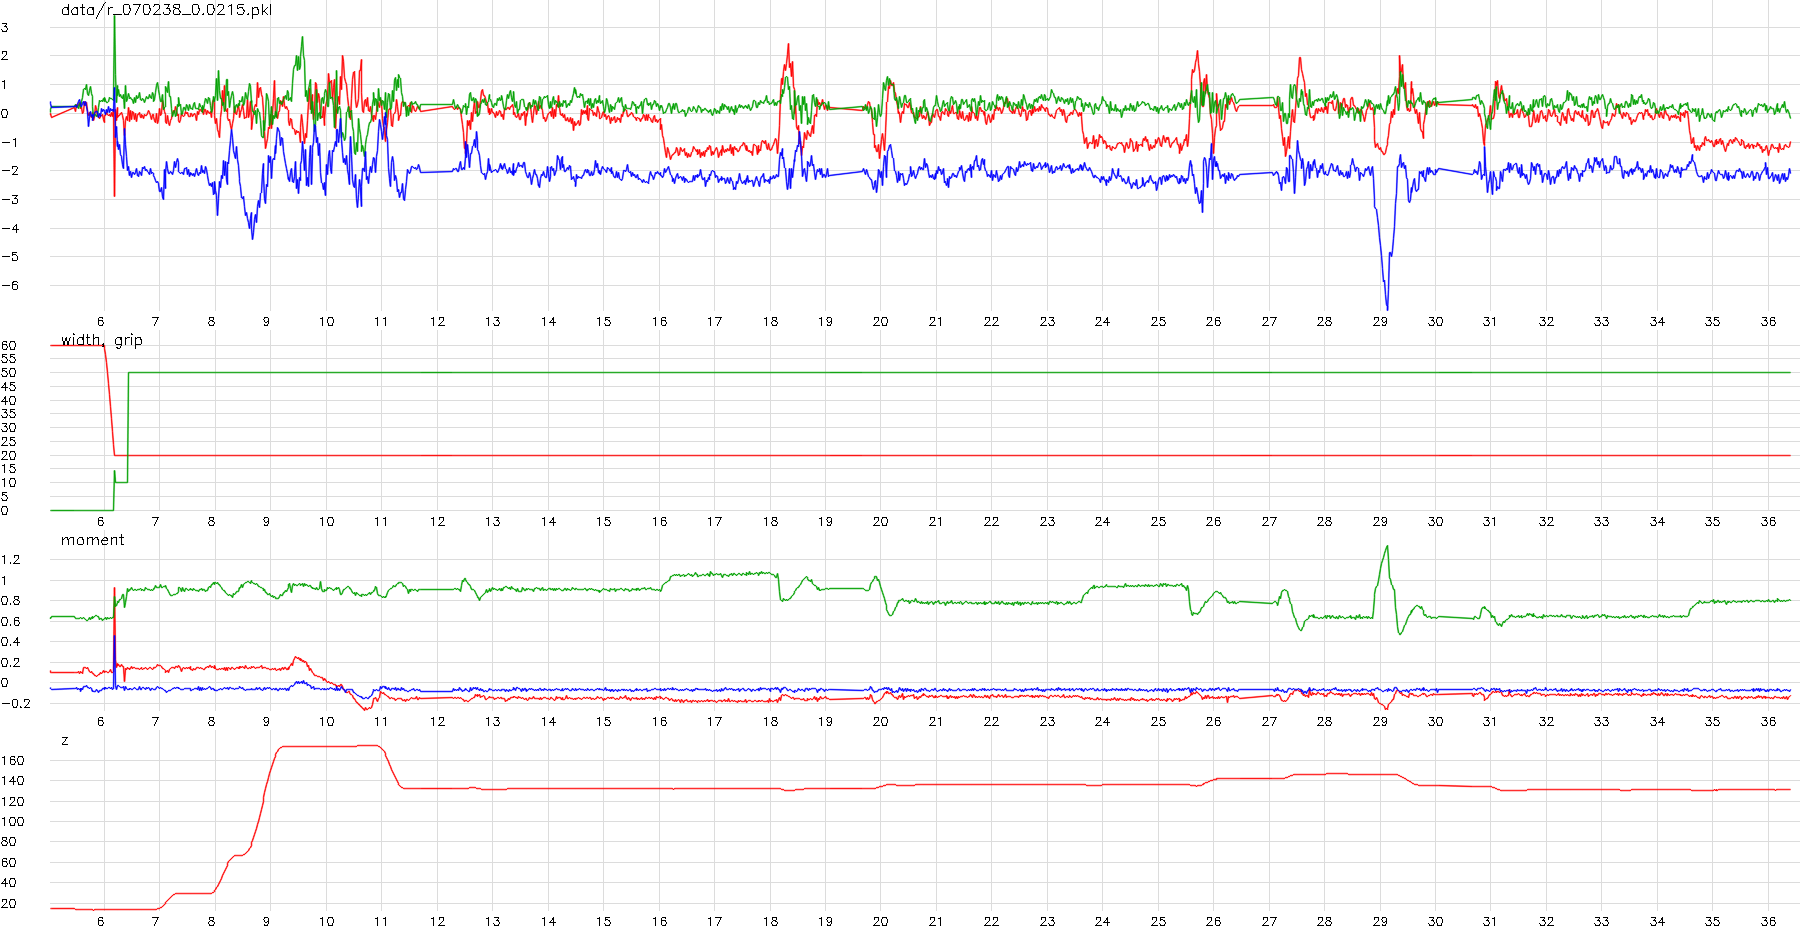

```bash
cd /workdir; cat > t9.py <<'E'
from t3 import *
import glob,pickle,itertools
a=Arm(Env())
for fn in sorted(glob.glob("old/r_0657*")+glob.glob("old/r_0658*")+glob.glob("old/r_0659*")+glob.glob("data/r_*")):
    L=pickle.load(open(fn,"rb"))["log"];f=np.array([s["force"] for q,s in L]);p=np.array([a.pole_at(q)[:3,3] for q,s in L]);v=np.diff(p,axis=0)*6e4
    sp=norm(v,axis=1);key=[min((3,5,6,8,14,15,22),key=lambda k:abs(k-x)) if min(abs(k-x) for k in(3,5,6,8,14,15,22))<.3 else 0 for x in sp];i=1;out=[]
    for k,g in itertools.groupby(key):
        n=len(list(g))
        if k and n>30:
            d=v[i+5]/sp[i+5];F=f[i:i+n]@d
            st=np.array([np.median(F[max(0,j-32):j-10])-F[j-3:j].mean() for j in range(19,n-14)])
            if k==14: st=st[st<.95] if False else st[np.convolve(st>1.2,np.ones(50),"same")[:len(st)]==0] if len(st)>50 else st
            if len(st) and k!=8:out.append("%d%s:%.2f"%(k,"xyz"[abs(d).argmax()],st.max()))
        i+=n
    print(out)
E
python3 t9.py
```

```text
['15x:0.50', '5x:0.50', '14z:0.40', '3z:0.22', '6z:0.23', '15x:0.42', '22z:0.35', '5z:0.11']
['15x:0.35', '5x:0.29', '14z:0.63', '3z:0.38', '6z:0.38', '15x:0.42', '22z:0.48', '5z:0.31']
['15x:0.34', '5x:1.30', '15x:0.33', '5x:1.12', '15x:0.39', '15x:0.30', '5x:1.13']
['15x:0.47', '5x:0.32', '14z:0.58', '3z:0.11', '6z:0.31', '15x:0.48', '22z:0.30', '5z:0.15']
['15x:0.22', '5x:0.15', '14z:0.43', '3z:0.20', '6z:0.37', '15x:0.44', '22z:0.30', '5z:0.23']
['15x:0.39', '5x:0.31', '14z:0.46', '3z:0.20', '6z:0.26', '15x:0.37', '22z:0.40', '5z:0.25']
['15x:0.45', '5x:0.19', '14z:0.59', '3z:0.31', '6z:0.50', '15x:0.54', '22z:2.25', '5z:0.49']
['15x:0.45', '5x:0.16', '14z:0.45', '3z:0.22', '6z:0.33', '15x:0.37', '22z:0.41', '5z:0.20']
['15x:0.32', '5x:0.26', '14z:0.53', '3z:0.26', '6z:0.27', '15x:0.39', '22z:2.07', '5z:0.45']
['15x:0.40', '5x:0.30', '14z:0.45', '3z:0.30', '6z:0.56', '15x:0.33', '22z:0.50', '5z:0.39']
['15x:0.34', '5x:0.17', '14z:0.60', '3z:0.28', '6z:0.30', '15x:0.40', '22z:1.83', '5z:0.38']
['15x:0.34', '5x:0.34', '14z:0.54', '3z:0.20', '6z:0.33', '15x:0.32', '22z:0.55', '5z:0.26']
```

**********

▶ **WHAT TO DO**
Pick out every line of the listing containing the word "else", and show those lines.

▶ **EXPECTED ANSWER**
    sp=norm(v,axis=1);key=[min((3,5,6,8,14,15,22),key=lambda k:abs(k-x)) if min(abs(k-x) for k in(3,5,6,8,14,15,22))<.3 else 0 for x in sp];i=1;out=[]
            if k==14: st=st[st<.95] if False else st[np.convolve(st>1.2,np.ones(50),"same")[:len(st)]==0] if len(st)>50 else st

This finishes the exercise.